"The simple ulcer or the healing sore is very apt to become a weak ulcer as the result of defective blood-supply, either from too small a quantity of blood being sent to the part, as in cases where the vessels are diseased, or from deficient quality of blood, for example, during the progress of some constitutional disease. In this form of ulcer the granulations become smooth and somewhat yellowish, the secretion thin and small in amount, and very apt to scab, and the edges pale and flat. In other cases of weak ulcer the granulations become cedematous, and this is more especially the case where there is some general cause of oedema or some local interference with the circulation, such as compression of veins from the contraction of the sore, etc. Or again, we have another form of weak ulcer, where the granulations show excessive growth. This is chiefly the case where the ulceration is due to inability of the sore to contract. In such cases the granulations become prominent, vascular, soft, and bleed readily, and we have the condition which is popularly spoken of as 'proud flesh'.
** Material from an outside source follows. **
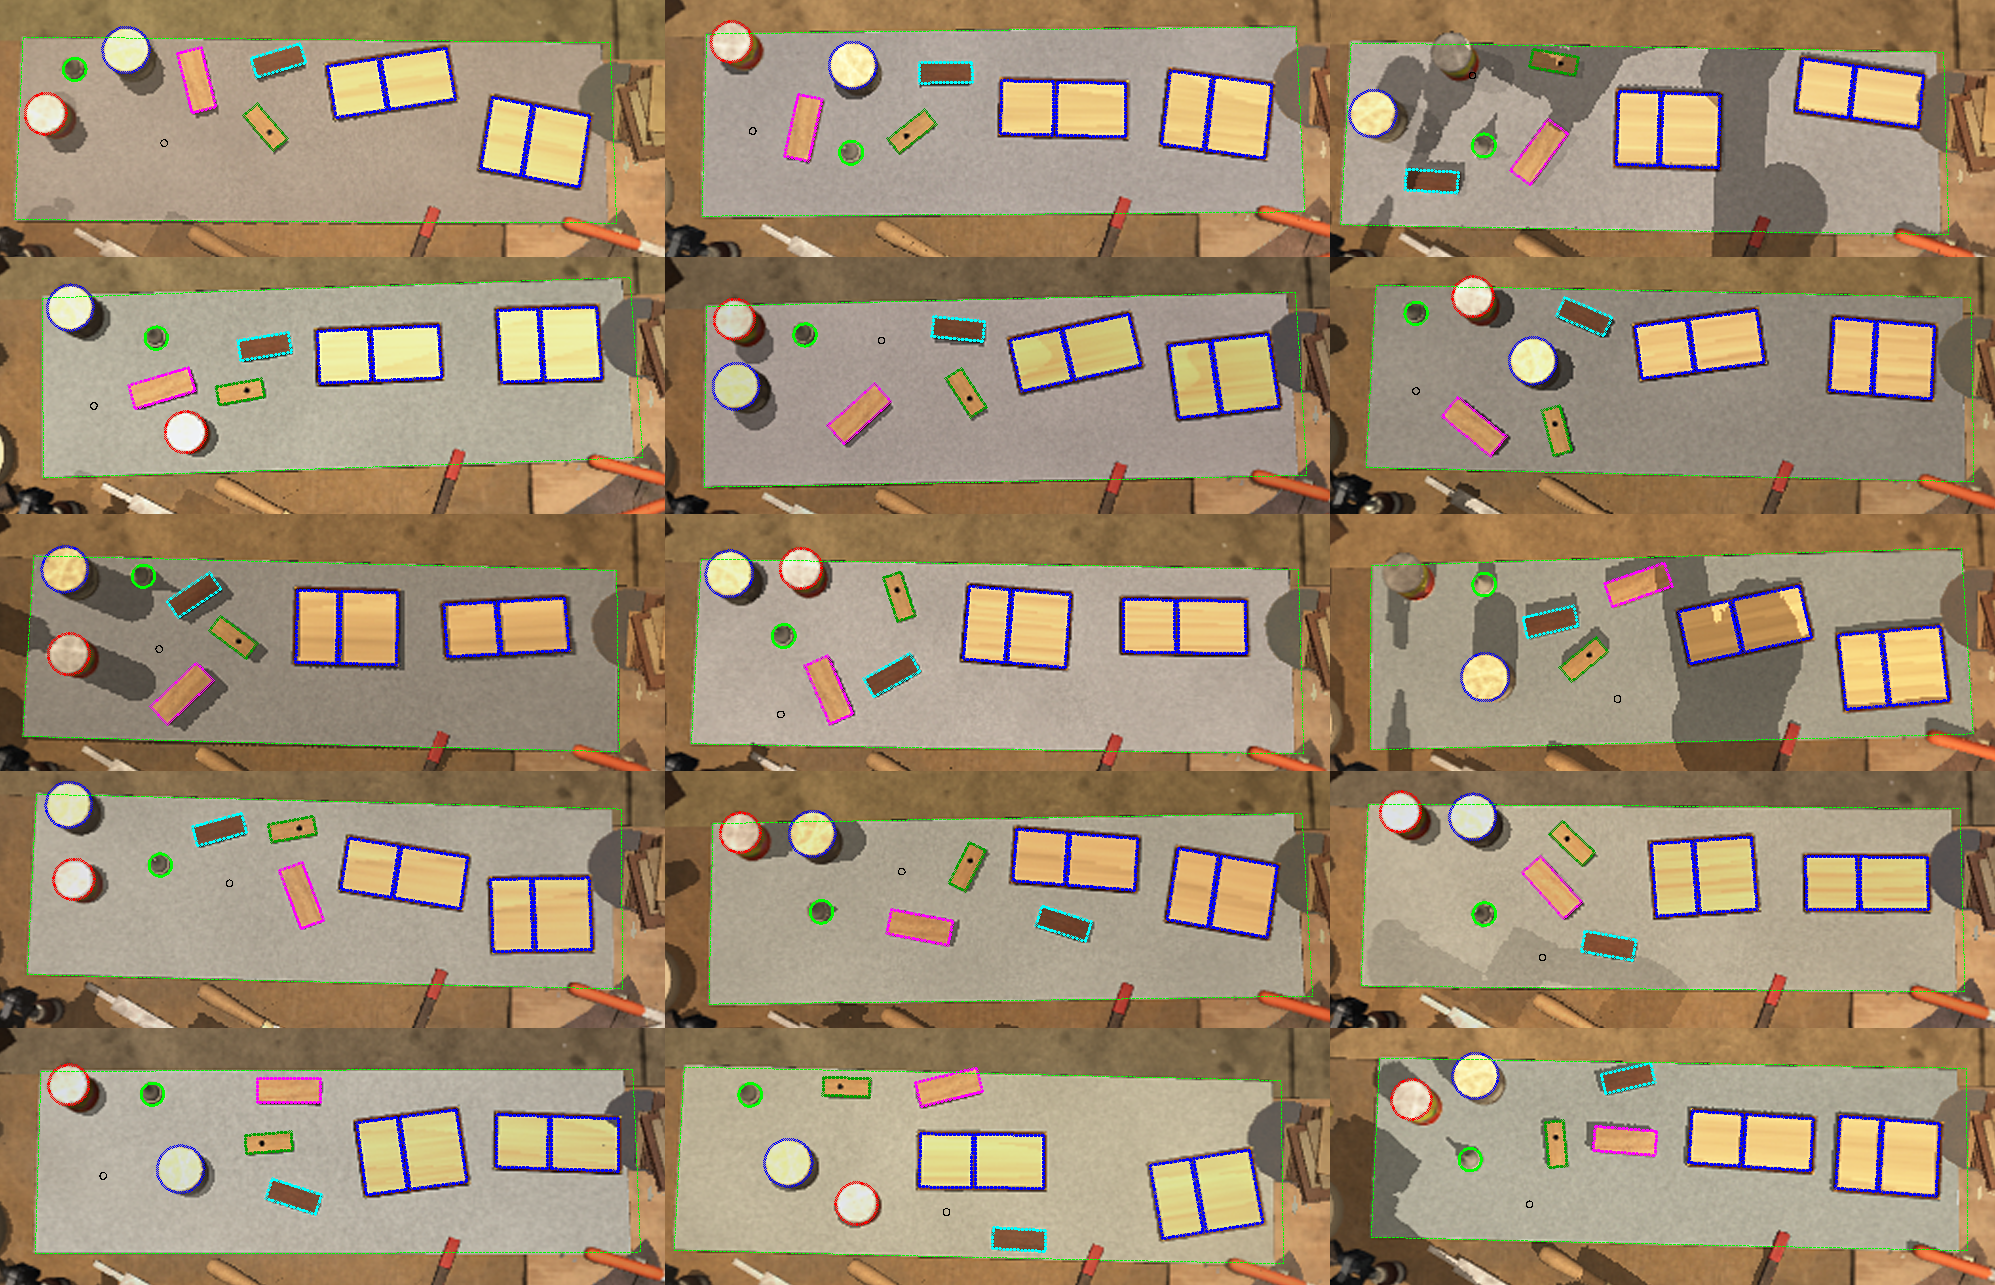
"These simple ulcers again may become attacked with some septic virus which leads to what is called the phagedsenic ulcer. In the latter case the ulcer becomes covered with grayish pulpy material, which rapidly infiltrates the surrounding skin and cellular tissue, and extends both superficially and deeply at the bottom of the sore, leading to extensive and very rapid destruction of the part, and not uncommonly to the death of the patient." - Watson Cheyne.


In the treatment of ulcers, as in the treatment of wounds, it is desirable to remove all causes of irritation, and especially the septic discharge with which they are usually covered. In this connection the antiseptic method applied to wounds must be resorted to here. The hair must be removed from around the ulcer, and the skin cleansed and rendered aseptic. The ulcer must then be disinfected. This may be accomplished either by the application of a solution of chloride of zinc (40 grains to the ounce), or by touching the surface with nitrate of silver, or by scraping away the septic granulations and subsequently applying undiluted carbolic acid. Following this, the wound should be dressed every day with boracic-acid ointment, half strength, and covered with three or four layers of boracic-acid lint. In some cases of callous ulcer, gentle pressure will be found of service where bandages can be applied, or a mild blister to the edges of the wound may hasten the healing process. In long-standing cases, the actual cautery may be lightly applied to the surface of the sore with good result, followed by the application of boric-acid dressings.

Specific Infective Ulcers are the result of the action of pathogenic or disease-producing bacteria. The more common examples in the horse are seen in that form of glanders termed farcy. Recently a contagious form of lymphangitis has been introduced into this country from South Africa, in which specific ulceration of the skin is a leading feature of the affection.

Maladie du Coit, a venereal disease prevailing on the Continent and but seldom seen in this country, offers another example of this class of ulcer.

For particulars of these ailments, refer to them under their respective headings.